Tesla Taking 'Two-Fer' Approach To Gigafactory
Tesla (NASDAQ: TSLA) was taking no chances. The company said Thursday it planned to break ground in, not one, but two states ahead of its $5 billion Gigafactory, which will employ 6,500 lucky residents of one of those two states.
According to Forbes, the reasoning was simple for Tesla and CEO Elon Musk – insurance. Breaking ground in two locations provides the company with an insurance policy against unforeseen problems at either one of the sites.
That’s how important this factory was to Tesla’s future. By 2020, Tesla’s Gigafactory would be responsible for churning out 500,000 lithium-ion batteries a year.

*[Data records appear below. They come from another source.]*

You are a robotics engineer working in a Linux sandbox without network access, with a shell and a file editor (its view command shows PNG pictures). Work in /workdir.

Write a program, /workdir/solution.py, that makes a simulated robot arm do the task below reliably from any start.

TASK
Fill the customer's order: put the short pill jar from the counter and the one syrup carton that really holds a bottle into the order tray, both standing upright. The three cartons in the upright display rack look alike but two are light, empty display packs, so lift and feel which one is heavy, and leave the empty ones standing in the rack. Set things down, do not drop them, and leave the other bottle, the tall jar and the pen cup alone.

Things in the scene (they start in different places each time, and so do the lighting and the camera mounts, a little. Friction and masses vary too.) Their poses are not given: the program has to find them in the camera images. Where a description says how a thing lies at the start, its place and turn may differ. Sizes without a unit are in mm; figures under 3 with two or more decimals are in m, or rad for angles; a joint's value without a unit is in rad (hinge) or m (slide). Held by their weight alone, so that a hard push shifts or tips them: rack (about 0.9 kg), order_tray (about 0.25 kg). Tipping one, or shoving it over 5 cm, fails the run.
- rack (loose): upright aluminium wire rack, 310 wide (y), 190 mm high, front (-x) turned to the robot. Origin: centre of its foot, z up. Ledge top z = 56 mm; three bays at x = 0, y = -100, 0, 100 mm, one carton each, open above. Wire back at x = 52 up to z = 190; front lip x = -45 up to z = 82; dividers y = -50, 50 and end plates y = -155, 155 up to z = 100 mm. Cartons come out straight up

For perspective, that’s more than the total number of lithium-ion batteries produced by all automotive suppliers in the entire world in 2013.
Under Tesla’s “two-state” solution, construction of two factories would begin, almost simultaneously. Eventually one factory – and one state – would be chosen and that project completed.
Four states, according to Tesla, were in the running - Arizona, Nevada, New Mexico and Texas. California, initially seen as difficult due to its complicated environmental permit requirements, said it wanted to be taken into consideration as well. That, according to most observers, would be a long shot – especially since the other states have had plenty of time to prepare their offers.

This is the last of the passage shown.